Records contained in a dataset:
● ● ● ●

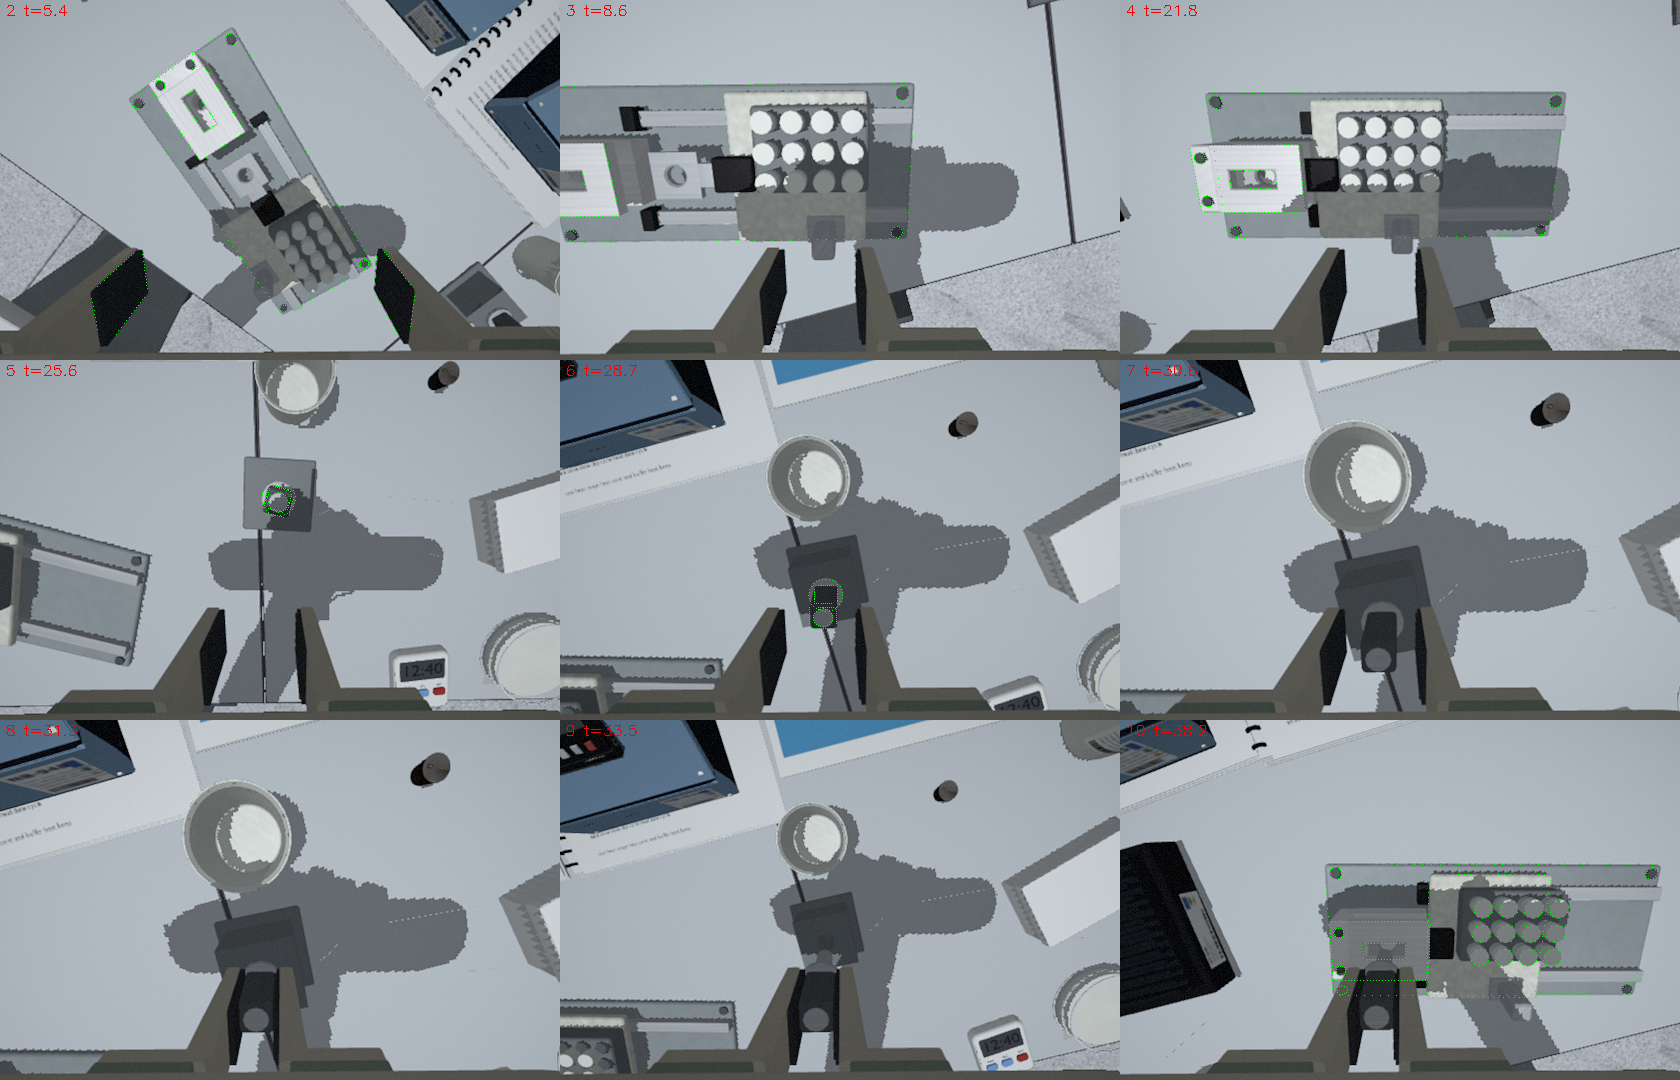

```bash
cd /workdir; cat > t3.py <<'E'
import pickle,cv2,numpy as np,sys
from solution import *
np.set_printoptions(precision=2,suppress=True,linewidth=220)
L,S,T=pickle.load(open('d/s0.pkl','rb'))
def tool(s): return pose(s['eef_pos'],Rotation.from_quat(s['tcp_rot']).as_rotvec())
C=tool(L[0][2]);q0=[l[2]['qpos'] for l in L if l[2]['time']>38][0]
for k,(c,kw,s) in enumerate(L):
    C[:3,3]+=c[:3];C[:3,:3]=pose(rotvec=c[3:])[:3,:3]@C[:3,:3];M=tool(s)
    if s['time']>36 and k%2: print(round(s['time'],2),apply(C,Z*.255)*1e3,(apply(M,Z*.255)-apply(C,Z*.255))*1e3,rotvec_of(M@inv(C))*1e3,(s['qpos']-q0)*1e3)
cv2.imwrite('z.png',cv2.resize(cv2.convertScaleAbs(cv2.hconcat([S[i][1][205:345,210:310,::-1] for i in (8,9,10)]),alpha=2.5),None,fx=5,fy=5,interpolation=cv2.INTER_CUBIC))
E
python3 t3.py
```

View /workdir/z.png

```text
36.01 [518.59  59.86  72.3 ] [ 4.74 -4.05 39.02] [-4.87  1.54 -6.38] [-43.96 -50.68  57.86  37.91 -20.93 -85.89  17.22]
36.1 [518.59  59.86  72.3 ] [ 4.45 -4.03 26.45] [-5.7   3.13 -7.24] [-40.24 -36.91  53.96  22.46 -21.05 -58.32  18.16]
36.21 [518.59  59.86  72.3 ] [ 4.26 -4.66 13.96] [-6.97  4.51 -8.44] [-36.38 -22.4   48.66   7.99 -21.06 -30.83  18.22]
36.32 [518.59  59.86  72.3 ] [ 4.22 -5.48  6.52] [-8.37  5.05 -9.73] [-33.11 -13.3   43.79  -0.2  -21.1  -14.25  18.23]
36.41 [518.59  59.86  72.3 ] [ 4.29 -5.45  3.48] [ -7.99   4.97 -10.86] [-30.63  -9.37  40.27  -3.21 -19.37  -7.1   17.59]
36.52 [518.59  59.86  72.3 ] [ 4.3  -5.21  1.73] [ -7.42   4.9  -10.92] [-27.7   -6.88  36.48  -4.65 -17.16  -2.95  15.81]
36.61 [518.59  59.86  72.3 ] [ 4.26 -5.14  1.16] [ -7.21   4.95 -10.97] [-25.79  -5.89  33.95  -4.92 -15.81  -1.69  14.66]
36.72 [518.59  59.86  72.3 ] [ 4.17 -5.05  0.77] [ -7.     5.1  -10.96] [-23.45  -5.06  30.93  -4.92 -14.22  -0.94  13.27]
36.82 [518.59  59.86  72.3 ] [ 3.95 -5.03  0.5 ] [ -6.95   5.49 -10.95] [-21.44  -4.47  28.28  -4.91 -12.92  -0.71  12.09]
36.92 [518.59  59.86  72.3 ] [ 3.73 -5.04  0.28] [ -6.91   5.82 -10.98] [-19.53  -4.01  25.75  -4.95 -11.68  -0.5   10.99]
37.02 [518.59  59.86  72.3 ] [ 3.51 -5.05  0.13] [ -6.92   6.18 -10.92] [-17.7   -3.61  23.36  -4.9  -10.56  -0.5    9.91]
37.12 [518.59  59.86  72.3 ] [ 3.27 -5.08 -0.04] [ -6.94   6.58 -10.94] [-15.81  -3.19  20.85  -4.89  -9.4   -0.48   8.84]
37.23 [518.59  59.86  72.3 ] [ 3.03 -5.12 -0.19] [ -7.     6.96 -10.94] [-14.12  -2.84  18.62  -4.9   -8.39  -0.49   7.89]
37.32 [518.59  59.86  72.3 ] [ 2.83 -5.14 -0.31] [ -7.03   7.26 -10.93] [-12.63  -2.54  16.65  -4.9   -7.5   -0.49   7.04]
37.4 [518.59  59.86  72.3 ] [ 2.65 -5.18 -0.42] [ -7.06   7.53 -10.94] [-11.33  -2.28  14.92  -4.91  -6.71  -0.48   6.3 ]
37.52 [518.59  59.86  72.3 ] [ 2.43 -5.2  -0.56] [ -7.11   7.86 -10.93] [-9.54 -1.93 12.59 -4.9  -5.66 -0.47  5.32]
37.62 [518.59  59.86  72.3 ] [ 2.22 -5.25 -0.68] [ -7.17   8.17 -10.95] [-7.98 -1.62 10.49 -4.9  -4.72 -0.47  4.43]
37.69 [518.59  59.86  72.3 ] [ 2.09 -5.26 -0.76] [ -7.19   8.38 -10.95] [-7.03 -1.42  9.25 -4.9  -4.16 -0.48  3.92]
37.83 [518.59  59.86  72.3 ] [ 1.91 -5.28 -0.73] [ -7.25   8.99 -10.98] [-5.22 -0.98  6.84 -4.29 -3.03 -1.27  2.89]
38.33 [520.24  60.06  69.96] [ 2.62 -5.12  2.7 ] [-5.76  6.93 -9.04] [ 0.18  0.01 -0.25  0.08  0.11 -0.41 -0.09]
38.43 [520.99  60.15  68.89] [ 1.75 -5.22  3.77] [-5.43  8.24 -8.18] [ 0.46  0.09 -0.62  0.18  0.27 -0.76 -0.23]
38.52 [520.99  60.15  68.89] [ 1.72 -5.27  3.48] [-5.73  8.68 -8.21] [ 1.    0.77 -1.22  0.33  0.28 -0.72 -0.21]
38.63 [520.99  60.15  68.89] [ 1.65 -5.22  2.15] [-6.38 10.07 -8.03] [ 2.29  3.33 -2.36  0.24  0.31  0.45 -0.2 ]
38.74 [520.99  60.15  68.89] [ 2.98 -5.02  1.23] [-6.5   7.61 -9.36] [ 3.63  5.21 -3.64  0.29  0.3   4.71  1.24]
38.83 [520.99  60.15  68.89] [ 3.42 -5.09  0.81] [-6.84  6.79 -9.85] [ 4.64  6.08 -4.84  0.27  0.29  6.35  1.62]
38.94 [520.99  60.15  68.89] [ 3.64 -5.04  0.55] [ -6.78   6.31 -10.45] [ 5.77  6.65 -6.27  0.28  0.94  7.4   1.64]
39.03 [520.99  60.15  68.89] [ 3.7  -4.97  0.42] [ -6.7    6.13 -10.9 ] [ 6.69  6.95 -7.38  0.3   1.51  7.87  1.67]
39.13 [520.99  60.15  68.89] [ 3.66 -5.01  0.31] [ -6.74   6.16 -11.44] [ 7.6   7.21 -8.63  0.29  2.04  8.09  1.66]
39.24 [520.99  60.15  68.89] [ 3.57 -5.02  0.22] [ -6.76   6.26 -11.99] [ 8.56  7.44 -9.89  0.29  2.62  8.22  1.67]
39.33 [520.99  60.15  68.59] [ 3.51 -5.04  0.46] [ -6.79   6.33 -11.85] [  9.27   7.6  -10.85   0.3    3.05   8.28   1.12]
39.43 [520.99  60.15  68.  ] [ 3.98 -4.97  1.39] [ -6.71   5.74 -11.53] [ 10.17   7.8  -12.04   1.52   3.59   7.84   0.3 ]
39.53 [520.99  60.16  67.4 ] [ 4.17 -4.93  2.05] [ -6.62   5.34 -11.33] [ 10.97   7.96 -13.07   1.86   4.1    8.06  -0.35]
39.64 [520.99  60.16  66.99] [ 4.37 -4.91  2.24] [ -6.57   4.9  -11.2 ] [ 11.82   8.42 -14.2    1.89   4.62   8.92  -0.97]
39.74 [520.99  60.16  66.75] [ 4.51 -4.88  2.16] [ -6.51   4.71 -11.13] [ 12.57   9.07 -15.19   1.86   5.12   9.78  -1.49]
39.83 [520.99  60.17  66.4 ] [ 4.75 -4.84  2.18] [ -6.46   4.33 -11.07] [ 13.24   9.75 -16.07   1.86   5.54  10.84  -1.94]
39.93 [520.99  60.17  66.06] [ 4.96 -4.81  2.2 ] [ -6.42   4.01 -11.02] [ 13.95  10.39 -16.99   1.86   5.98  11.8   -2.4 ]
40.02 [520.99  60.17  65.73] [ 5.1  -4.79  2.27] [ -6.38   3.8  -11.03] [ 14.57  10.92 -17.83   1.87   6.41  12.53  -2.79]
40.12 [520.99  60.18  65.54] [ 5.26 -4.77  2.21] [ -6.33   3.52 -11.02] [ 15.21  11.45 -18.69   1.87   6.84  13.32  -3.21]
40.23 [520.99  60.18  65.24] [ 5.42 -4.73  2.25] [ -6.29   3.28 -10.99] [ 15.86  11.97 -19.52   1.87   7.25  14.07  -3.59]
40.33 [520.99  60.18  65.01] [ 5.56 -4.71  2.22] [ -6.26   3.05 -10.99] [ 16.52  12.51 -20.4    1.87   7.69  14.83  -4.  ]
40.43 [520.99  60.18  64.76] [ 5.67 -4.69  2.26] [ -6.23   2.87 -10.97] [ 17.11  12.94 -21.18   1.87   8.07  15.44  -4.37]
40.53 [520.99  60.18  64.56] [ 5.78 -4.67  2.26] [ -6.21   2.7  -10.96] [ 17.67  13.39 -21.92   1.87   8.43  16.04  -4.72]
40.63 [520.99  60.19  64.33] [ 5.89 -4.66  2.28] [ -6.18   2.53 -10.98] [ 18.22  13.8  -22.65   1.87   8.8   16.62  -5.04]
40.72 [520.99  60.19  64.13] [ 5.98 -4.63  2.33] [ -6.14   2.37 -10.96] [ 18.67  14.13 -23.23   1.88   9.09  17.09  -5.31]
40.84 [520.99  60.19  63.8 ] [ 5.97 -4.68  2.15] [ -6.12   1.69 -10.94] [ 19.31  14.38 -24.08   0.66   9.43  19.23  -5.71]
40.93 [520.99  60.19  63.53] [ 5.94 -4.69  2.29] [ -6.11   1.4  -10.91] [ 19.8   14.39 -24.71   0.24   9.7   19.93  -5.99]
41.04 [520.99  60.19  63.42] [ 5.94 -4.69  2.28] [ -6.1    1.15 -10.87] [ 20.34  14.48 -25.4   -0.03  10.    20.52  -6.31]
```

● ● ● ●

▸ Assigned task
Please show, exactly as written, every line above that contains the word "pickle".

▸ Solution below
import pickle,cv2,numpy as np,sys
L,S,T=pickle.load(open('d/s0.pkl','rb'))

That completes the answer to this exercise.